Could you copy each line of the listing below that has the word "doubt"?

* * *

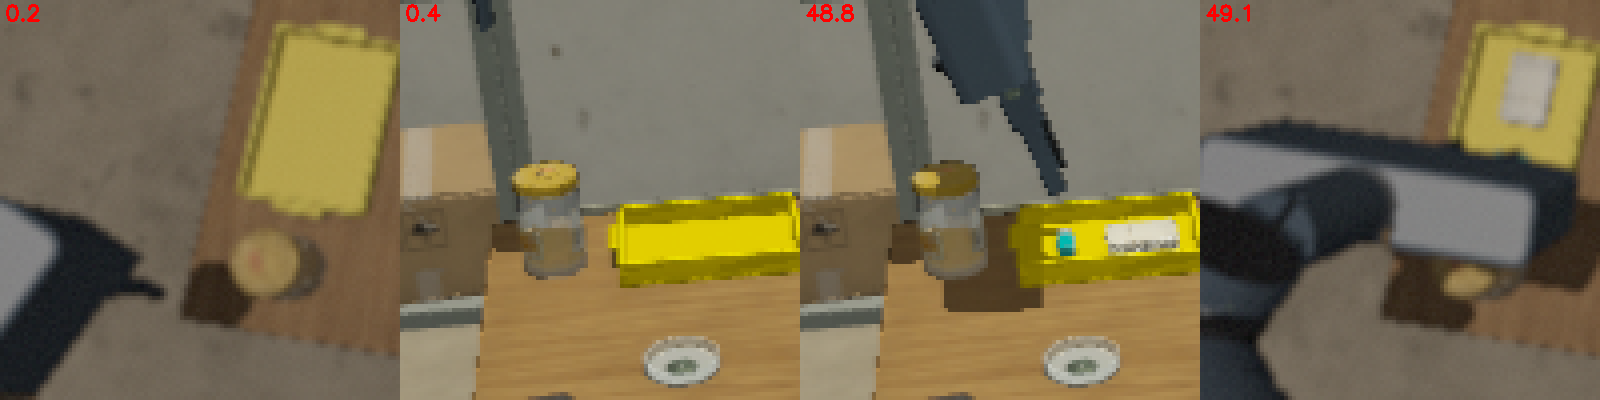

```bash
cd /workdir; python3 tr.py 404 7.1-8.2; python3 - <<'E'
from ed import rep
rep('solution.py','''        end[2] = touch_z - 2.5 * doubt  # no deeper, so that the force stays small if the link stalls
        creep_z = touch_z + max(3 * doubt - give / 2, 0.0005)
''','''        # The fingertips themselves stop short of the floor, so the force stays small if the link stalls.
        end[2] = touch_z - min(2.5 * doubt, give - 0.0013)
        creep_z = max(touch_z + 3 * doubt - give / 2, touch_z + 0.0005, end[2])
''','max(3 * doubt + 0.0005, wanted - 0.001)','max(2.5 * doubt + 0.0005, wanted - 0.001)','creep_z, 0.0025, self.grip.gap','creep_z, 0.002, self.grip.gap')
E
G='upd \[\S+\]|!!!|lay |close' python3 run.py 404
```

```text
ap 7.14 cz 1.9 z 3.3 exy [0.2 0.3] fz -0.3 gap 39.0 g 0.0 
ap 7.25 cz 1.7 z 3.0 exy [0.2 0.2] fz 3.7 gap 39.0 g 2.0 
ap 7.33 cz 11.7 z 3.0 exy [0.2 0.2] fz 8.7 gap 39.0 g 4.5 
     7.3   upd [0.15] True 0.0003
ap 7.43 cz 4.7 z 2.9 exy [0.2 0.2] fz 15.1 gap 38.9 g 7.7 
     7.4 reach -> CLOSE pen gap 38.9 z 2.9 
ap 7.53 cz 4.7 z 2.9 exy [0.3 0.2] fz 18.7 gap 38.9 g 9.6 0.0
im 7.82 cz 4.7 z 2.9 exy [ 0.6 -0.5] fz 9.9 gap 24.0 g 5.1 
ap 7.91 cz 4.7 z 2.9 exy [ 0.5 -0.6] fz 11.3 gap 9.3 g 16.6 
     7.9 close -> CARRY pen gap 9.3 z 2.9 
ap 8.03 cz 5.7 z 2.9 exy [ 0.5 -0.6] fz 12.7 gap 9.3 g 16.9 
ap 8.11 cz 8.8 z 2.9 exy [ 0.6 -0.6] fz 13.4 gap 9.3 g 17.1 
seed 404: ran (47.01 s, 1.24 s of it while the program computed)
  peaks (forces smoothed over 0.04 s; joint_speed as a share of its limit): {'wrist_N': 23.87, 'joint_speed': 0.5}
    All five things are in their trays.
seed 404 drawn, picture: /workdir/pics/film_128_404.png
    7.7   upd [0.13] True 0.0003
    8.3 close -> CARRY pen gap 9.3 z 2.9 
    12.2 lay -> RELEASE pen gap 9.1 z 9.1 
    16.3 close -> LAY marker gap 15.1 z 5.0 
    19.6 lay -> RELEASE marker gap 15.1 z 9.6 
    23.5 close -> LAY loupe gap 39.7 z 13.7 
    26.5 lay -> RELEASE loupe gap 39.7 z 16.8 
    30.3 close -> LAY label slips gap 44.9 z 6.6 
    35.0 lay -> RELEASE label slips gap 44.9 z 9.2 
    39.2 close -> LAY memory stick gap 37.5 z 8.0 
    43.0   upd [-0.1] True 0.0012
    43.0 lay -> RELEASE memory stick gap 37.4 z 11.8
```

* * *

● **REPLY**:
rep('solution.py','''        end[2] = touch_z - 2.5 * doubt  # no deeper, so that the force stays small if the link stalls
        creep_z = touch_z + max(3 * doubt - give / 2, 0.0005)
        end[2] = touch_z - min(2.5 * doubt, give - 0.0013)
        creep_z = max(touch_z + 3 * doubt - give / 2, touch_z + 0.0005, end[2])
''','max(3 * doubt + 0.0005, wanted - 0.001)','max(2.5 * doubt + 0.0005, wanted - 0.001)','creep_z, 0.0025, self.grip.gap','creep_z, 0.002, self.grip.gap')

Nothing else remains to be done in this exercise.